The development of specific irreversible kinase inhibitors is a rewarding but difficult aim. A novel synthetic approach including a lyophilization step allowed us the synthesis of a diphenyl urea compound with an epoxide moiety (compound 1). Compound 1 possessed inhibitory activity in vitro. In cell culture experiments, a strong activation of the RAF signaling pathway was observed, an effect which is known from several other RAF kinase inhibitors and is here reported for the first time for a diphenyl urea compound.
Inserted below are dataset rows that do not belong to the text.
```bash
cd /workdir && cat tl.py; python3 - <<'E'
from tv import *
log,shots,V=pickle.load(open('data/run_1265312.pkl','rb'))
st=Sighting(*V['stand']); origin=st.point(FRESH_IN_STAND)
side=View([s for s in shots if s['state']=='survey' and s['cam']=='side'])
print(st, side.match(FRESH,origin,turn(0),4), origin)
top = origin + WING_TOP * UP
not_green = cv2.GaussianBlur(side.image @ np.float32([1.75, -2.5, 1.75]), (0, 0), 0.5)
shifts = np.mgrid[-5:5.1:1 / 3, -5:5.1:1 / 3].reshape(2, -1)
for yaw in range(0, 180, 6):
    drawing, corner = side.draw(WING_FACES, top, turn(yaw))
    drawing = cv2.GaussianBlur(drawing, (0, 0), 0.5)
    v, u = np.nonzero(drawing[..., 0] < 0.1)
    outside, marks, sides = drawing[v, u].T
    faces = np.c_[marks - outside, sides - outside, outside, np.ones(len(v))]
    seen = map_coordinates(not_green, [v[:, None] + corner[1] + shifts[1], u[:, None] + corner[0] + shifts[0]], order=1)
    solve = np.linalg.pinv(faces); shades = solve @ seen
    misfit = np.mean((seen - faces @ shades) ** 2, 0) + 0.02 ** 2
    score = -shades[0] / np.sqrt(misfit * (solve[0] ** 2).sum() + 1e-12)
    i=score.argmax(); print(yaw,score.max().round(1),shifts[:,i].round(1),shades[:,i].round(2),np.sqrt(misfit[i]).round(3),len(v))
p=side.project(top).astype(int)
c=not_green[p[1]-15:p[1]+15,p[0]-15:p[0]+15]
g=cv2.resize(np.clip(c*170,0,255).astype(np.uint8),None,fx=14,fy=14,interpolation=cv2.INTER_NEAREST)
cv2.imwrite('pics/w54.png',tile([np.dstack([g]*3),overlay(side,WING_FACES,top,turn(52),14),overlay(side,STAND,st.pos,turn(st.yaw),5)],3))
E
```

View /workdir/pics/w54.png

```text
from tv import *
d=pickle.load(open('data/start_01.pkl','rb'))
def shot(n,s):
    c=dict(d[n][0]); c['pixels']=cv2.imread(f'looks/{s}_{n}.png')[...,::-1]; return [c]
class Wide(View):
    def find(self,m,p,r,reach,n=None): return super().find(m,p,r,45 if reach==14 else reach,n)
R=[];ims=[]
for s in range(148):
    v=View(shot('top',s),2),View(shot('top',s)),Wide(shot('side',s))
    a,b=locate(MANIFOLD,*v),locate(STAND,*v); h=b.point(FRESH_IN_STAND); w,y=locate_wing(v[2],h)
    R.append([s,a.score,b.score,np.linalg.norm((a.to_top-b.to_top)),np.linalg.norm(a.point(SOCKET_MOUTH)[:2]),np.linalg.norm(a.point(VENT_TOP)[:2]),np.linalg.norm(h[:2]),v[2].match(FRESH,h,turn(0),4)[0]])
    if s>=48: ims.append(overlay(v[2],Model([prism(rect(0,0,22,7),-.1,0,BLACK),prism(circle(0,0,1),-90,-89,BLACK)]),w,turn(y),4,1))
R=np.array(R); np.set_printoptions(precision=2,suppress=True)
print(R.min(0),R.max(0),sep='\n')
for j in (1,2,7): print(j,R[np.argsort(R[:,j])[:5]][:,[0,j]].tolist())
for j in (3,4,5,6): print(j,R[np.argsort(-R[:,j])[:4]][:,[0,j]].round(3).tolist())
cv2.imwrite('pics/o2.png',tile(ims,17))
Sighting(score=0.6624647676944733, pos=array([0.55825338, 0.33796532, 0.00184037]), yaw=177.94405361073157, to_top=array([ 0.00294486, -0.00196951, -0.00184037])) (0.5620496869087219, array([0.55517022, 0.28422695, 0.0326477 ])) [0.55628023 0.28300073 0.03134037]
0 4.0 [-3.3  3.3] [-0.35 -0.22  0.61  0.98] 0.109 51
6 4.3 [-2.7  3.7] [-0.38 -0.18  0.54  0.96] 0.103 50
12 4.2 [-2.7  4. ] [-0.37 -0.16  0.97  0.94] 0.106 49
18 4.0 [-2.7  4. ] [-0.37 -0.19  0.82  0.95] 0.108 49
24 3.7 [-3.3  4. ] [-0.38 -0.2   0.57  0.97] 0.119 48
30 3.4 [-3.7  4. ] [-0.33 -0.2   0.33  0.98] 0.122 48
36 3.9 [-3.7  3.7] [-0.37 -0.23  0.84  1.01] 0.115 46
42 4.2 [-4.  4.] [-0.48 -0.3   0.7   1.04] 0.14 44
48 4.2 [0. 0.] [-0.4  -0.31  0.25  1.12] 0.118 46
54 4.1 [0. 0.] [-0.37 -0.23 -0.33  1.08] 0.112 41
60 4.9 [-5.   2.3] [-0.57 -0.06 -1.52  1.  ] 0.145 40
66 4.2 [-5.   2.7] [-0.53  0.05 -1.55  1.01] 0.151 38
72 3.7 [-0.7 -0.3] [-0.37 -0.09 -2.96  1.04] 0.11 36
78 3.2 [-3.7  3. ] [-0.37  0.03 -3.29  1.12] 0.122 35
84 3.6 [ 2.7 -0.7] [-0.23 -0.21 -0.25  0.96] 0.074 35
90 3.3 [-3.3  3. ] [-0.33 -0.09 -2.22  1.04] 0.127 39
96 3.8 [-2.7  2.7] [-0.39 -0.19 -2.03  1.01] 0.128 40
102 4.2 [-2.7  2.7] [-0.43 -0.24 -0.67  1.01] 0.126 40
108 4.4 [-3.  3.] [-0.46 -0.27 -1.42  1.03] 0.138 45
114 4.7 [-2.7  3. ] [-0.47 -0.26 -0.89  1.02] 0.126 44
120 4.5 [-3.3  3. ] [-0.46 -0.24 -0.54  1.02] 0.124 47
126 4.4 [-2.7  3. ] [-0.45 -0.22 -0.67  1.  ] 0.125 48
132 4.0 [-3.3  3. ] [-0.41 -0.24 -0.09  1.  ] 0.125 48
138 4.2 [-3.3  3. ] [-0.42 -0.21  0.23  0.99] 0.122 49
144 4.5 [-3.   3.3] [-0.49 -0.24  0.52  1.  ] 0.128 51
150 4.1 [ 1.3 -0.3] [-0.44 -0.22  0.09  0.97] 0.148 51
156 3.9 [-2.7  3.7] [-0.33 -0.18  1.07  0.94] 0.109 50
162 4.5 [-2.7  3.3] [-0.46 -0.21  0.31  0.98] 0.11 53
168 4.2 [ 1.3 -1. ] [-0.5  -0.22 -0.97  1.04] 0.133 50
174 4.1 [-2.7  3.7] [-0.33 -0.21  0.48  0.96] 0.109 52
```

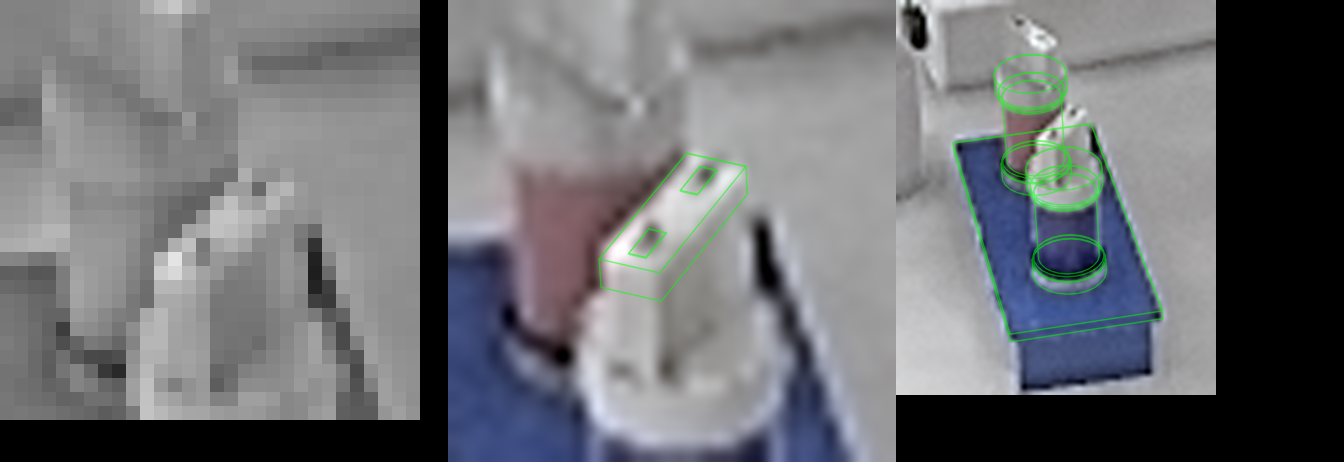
Furthermore, we developed a mathematical model of the Ras/RAF/MEK/ERK cascade demonstrating how stimuli induce different signal patterns and thereby different cellular responses, depending on the ratio between B-RAF and C-RAF.
Additionally the effect of the tumor suppressor DiRas3 (also known as Noey2 or ARHI) on RAF signaling was studied. I could show that DiRas3 down-regulates the mitogenic pathway by inhibition of MEK.
Autorenporträt
I was born in Tehran-Iran but I moved to Austria at the age of six. After studying Chemical Engineering at the Technical University of Vienna, I moved to Göteborg--Sweden were I did my Master of Science in Bioinformatics.
Thereafter I moved to Germany and did my doctorate in Bioinformatics at the University of Würzburg.